77. Redirect Revenue Into a Protected Structure

This is the most aggressive move on this list, and it requires legal guidance. Some business owners, under attorney advice, will open a new business bank account at a different institution, redirect deposits there, and use the old account (the one the funder is debiting) only for controlled, negotiated payments.

Be clear on something: doing this without legal counsel is a default trigger. Your MCA agreement almost certainly prohibits changing bank accounts or redirecting revenue without the funder's consent. If you do it on your own, you've just handed them grounds to accelerate the full balance, file a lawsuit, and potentially get a restraining order that freezes your new account too.

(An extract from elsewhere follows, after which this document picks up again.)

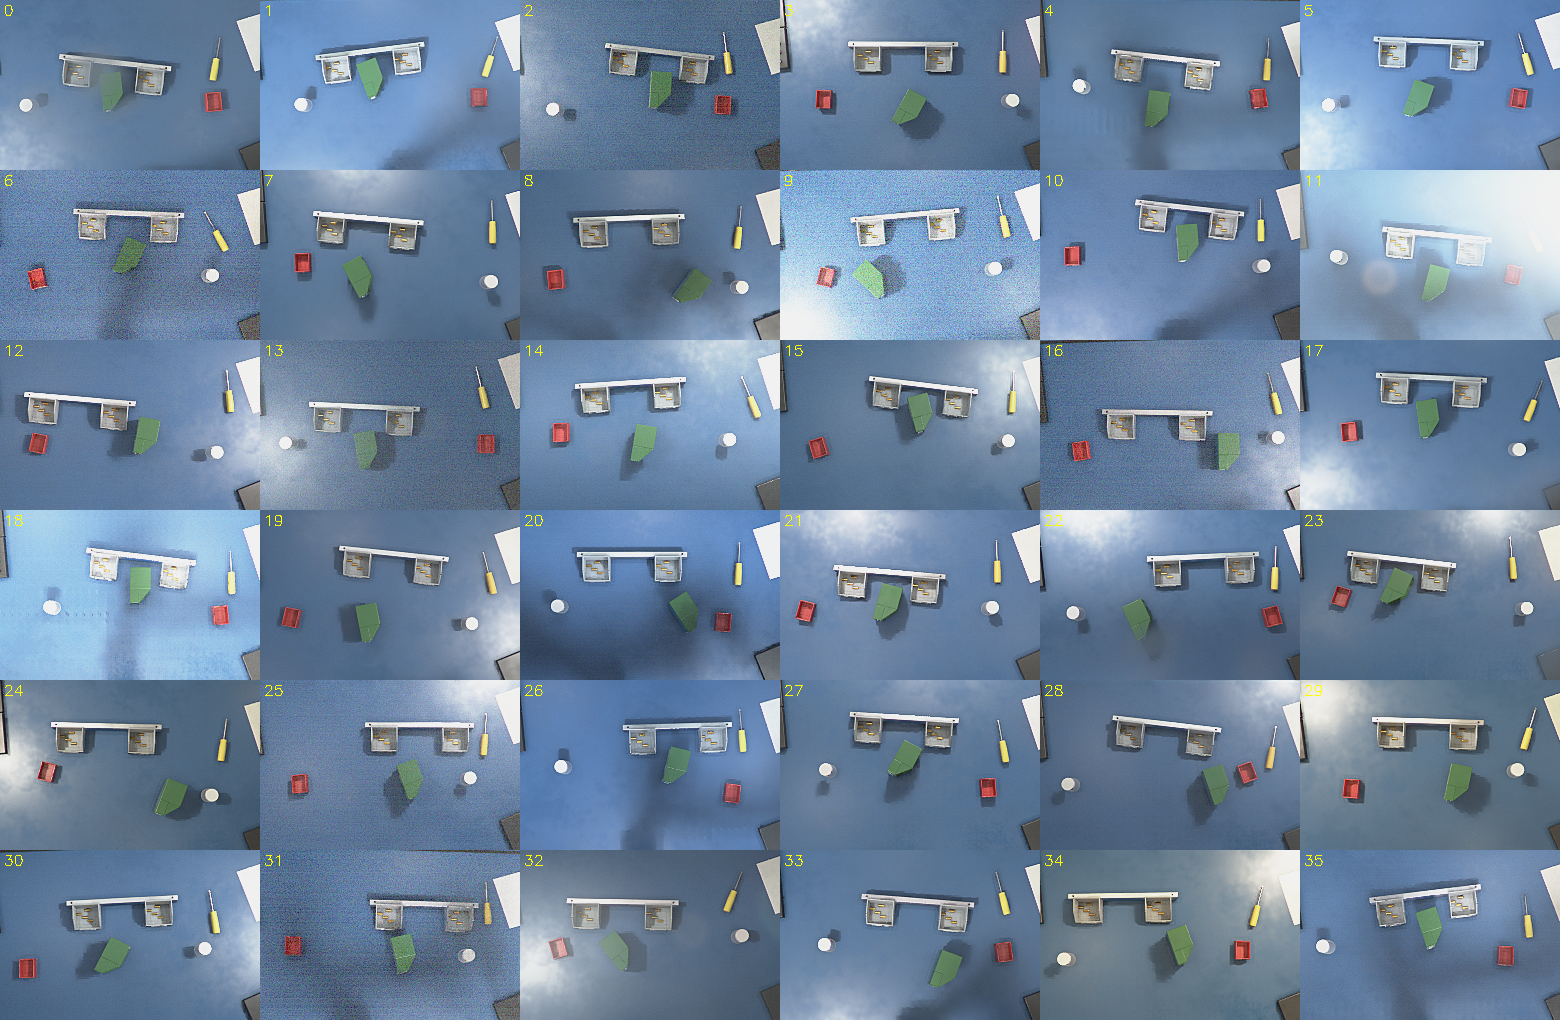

But done correctly, under legal supervision, this move protects your operating cash flow while your attorney negotiates a resolution. The funder can't debit an account they don't have access to. That's the leverage — it forces the conversation to the table instead of letting them bleed you dry on autopilot.

The common thread across all seven of these: timing. Every single option gets worse the longer you wait. A restructure that's available today won't be available after three weeks of NSFs. A settlement at 50 cents on the dollar becomes 70 cents when the funder has already filed suit. An attorney who could have sent one letter now has to litigate.

If you're reading this and you're already behind, you're not out of options. But you're closer to running out of them than you were last week.